Notation Let $A$ and $B$ be sets. $A\times B$ is notation for "Cartesian product of $A$ and $B$."
Existence



[Sorry for posting pictures; I prefer to typeset in my LaTeX editor \newcommands + autocompletion. If you're up to the challenge, please update my post by replacing the pictures with genuine code]
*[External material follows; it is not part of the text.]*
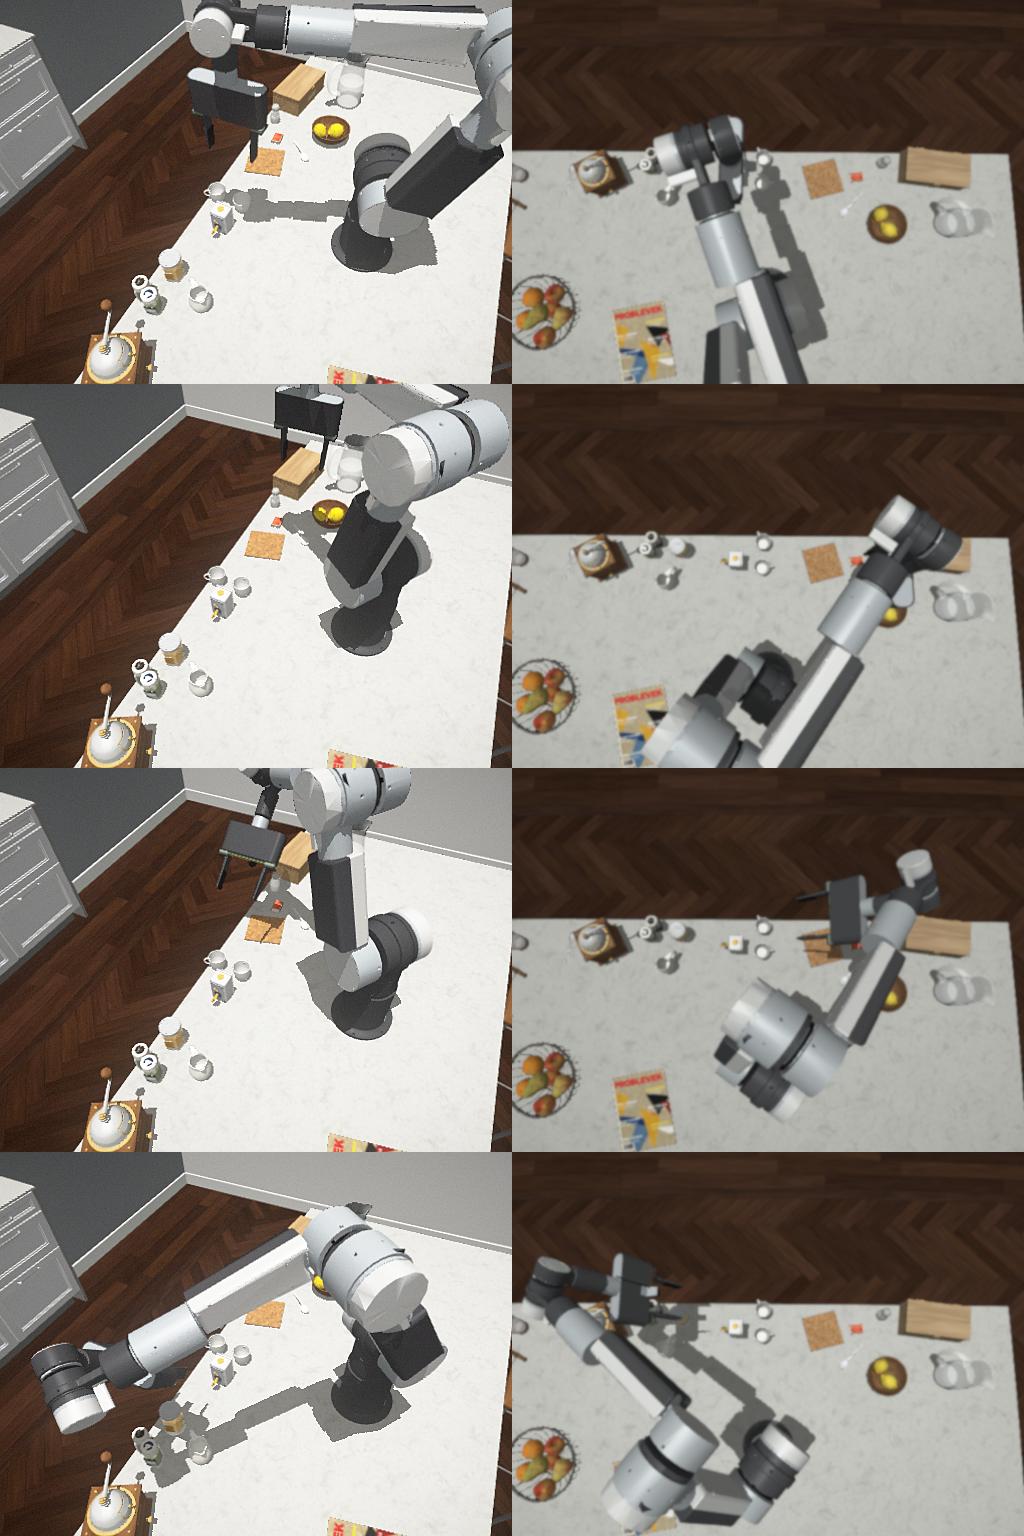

A: Each ordered pair $\langle x,y\rangle\in R$ is actually a set of the form $\{\{x\},\{x,y\}\}$. Recall that $x\in\bigcup y$ if and only if there is a $z\in y$ such that $x\in z$. Thus, the elements of $\bigcup R$ are sets of the form $\{x\}$ and $\{x,y\}$ for the ordered pairs $\langle x,y\rangle\in R$, and the elements of $\bigcup\bigcup R$ are elements of the underlying set for the relation. Specifically:
$$\begin{align*}
\operatorname{dom}R&=\left\{x\in\bigcup\bigcup R:\exists y\in\bigcup\bigcup R\big(\langle x,y\rangle\in R\big)\right\}\\
\operatorname{ran}R&=\left\{y\in\bigcup\bigcup R:\exists x\in\bigcup\bigcup R\big(\langle x,y\rangle\in R\big)\right\}\;,\text{ and}\\
R^{-1}&=\left\{\langle y,x\rangle\in\left(\bigcup\bigcup R\right)\times\left(\bigcup\bigcup R\right):\langle x,y\rangle\in R\right\}\;.
\end{align*}\tag{1}$$
In each case it’s clear that the sets that I’ve defined exist, via the union axiom and comprehension schema. (I am assuming that if you have ordered pairs, you have Cartesian products.) It’s also clear that they are at least subsets of what they purport to be, e.g., that everything in my definition of the domain of $R$ actually is in what we think of as the domain of $R$. The only thing that might still be open to question is whether these definitions actually pick up everything that they ought to pick up, but the introductory comments cover that. If, for example, $\langle x,y\rangle\in R$, then $\{x,y\}\in\bigcup R$, so $x,y\in\bigcup\bigcup R$, and the definitions in $(1)$ really do pick up $x$ in $\operatorname{dom}R$, $y\in\operatorname{ran}R$, and $\langle y,x\rangle$ in $R^{-1}$.